Published online Jul 27, 2021. doi: 10.4254/wjh.v13.i7.731
Peer-review started: February 11, 2021
First decision: May 3, 2021
Revised: May 14, 2021
Accepted: July 7, 2021
Article in press: July 7, 2021
Published online: July 27, 2021
Portal hypertension (PH), a common complication of liver cirrhosis, results in development of esophageal varices. When esophageal varices rupture, they cause significant upper gastrointestinal bleeding with mortality rates up to 20% despite state-of-the-art treatment. Thus, prophylactic measures are of utmost importance to improve outcomes of patients with PH. Several high-quality studies have demonstrated that non-selective beta blockers (NSBBs) or endoscopic band ligation (EBL) are effective for primary prophylaxis of variceal bleeding. In secondary prophylaxis, a combination of NSBB + EBL should be routinely used. Once esophageal varices develop and variceal bleeding occurs, standardized treatment algorithms should be followed to minimize bleeding-associated mortality. Special attention should be paid to avoidance of overtransfusion, early initiation of vasoconstrictive therapy, prophylactic antibiotics and early endoscopic therapy. Pre-emptive transjugular intrahepatic portosystemic shunt should be used in all Child C10-C13 patients experiencing variceal bleeding, and potentially in Child B patients with active bleeding at endoscopy. The use of carvedilol, safety of NSBBs in advanced cirrhosis (i.e. with refractory ascites) and assessment of hepatic venous pressure gradient response to NSBB is discussed. In the present review, we give an overview on the rationale behind the latest guidelines and summarize key papers that have led to significant advances in the field.

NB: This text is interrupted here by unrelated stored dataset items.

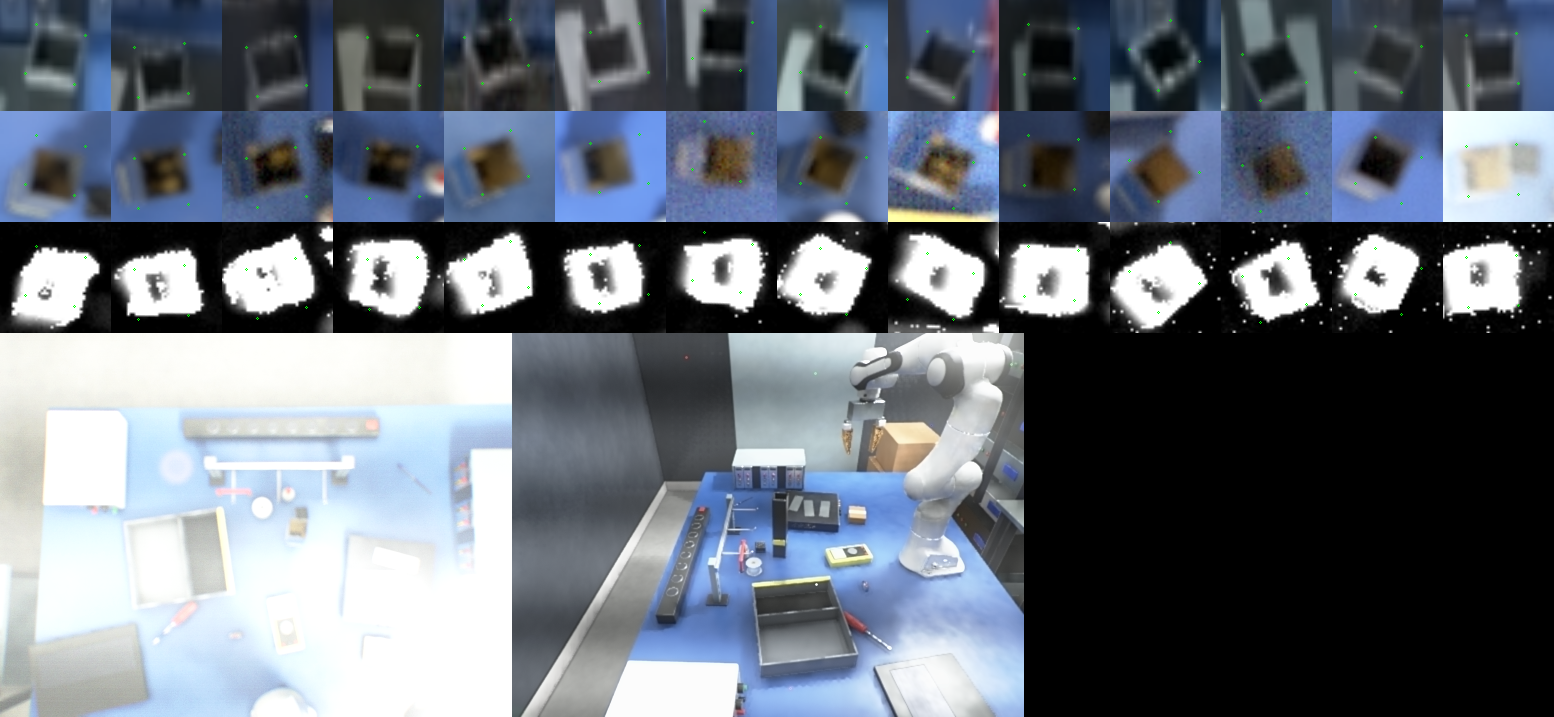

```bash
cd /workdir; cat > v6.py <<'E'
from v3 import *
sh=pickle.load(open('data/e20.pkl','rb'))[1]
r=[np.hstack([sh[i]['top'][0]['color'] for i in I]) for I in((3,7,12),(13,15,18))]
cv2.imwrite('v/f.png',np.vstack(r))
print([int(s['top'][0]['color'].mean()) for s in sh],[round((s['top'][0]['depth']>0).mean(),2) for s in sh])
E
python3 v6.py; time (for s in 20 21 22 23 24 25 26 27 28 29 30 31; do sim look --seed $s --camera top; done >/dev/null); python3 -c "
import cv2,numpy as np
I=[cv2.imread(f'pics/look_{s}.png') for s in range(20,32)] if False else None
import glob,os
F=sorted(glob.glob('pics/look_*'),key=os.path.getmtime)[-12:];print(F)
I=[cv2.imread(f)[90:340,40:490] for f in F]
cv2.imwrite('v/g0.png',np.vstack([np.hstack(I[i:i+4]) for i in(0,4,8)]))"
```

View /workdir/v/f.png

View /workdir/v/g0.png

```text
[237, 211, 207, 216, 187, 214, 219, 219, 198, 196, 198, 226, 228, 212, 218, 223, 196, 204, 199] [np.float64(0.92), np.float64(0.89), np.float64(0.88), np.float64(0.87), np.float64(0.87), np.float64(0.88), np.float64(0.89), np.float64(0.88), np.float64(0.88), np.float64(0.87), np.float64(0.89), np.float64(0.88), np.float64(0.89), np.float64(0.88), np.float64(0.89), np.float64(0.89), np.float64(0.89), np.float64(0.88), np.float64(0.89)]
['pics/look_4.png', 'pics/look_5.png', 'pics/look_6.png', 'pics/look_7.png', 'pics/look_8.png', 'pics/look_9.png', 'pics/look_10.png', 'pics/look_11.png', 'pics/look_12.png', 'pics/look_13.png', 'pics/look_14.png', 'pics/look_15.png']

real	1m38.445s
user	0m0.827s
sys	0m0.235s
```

Core Tip: Variceal bleeding is a severe, and often deadly, complication of portal hypertension. Screening for varices, effective bleeding prophylaxis and standardized management of bleeding is critical to improve clinical outcomes. While carvedilol seems to be the treatment of choice for primary prophylaxis in compensated cirrhosis, the use of hepatic venous pressure gradient measurements and safety of non-selective betablockers in advanced cirrhosis with refractory ascites is controversial. The pre-emptive use of transjugular intrahepatic portosystemic shunt within 72 h after variceal bleeding prevents rebleeding and mortality in Child C10-C13 patients.